How hard is it to approximate the Jones polynomial?

TL;DR

This paper proves that approximating the Jones polynomial at certain roots of unity is #P-hard, linking quantum computational universality with classical complexity, and showing the difficulty of value-dependent approximation.

Contribution

It establishes the #P-hardness of any value-dependent approximation of the Jones polynomial at non-lattice roots of unity, connecting quantum universality with classical complexity classes.

Findings

Any value-dependent approximation is #P-hard.

Deciding whether |V(L,t)| > a or < b is computationally hard.

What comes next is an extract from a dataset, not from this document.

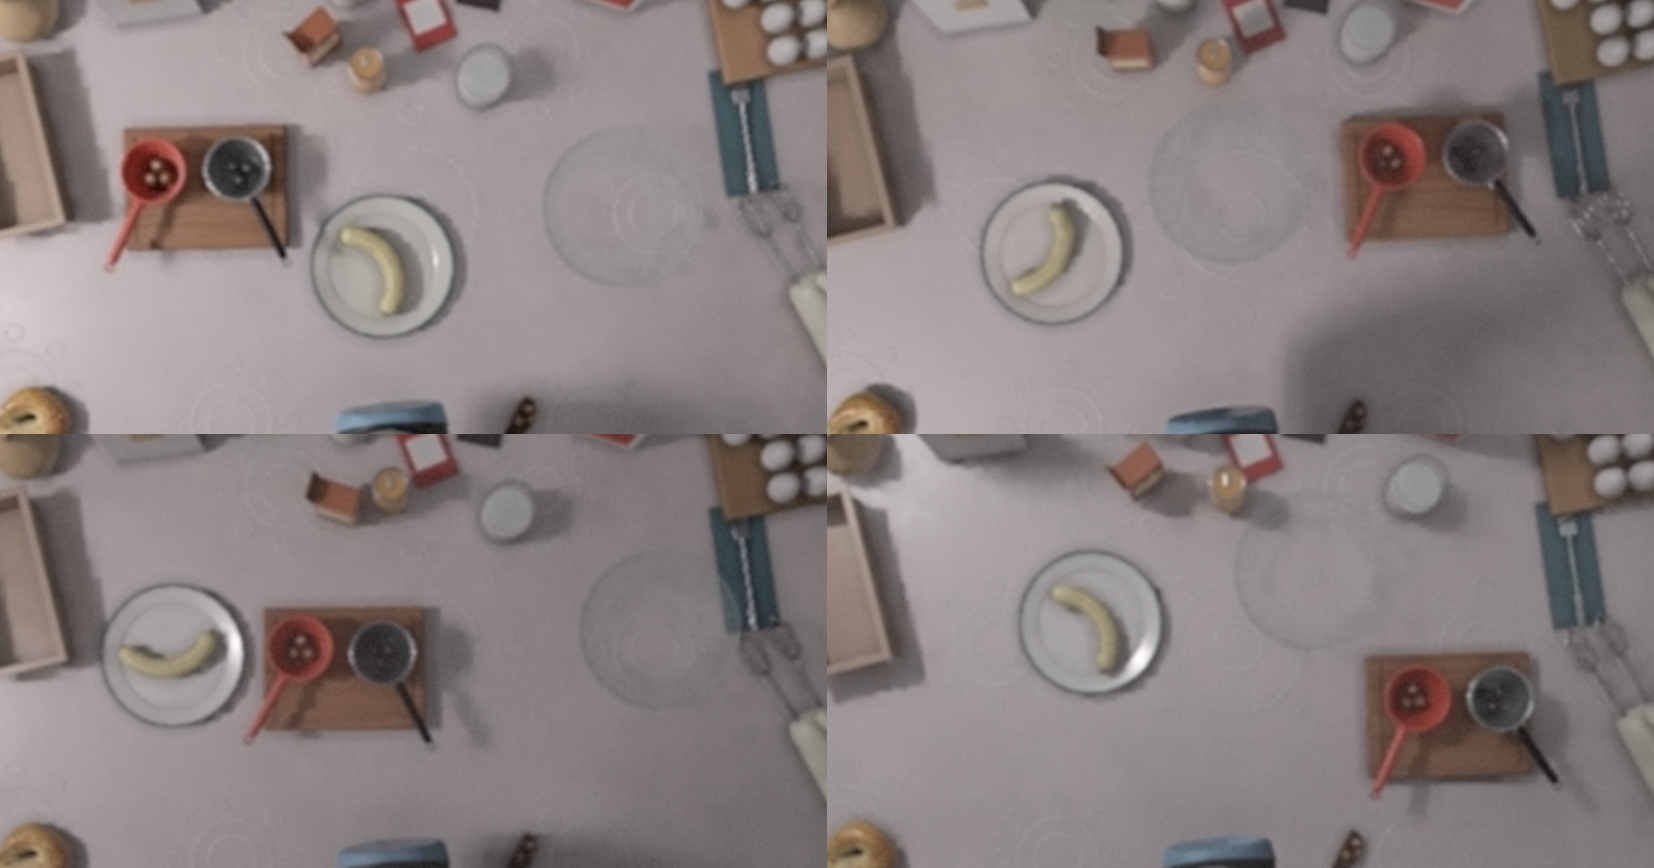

The result follows from universality and Aaronson's theorem.

Abstract

Freedman, Kitaev, and Wang [arXiv:quant-ph/0001071], and later Aharonov, Jones, and Landau [arXiv:quant-ph/0511096], established a quantum algorithm to "additively" approximate the Jones polynomial V(L,t) at any principal root of unity t. The strength of this additive approximation depends exponentially on the bridge number of the link presentation. Freedman, Larsen, and Wang [arXiv:math/0103200] established that the approximation is universal for quantum computation at a non-lattice, principal root of unity; and Aharonov and Arad [arXiv:quant-ph/0605181] established a uniform version of this result. In this article, we show that any value-dependent approximation of the Jones polynomial at these non-lattice roots of unity is #P-hard. If given the power to decide whether |V(L,t)| > a or |V(L,t)| < b for fixed constants a > b > 0, there is a polynomial-time algorithm to exactly count the solutions to arbitrary combinatorial equations. In our argument, the result follows fairly directly from the universality result and Aaronson's theorem that PostBQP = PP [arXiv:quant-ph/0412187].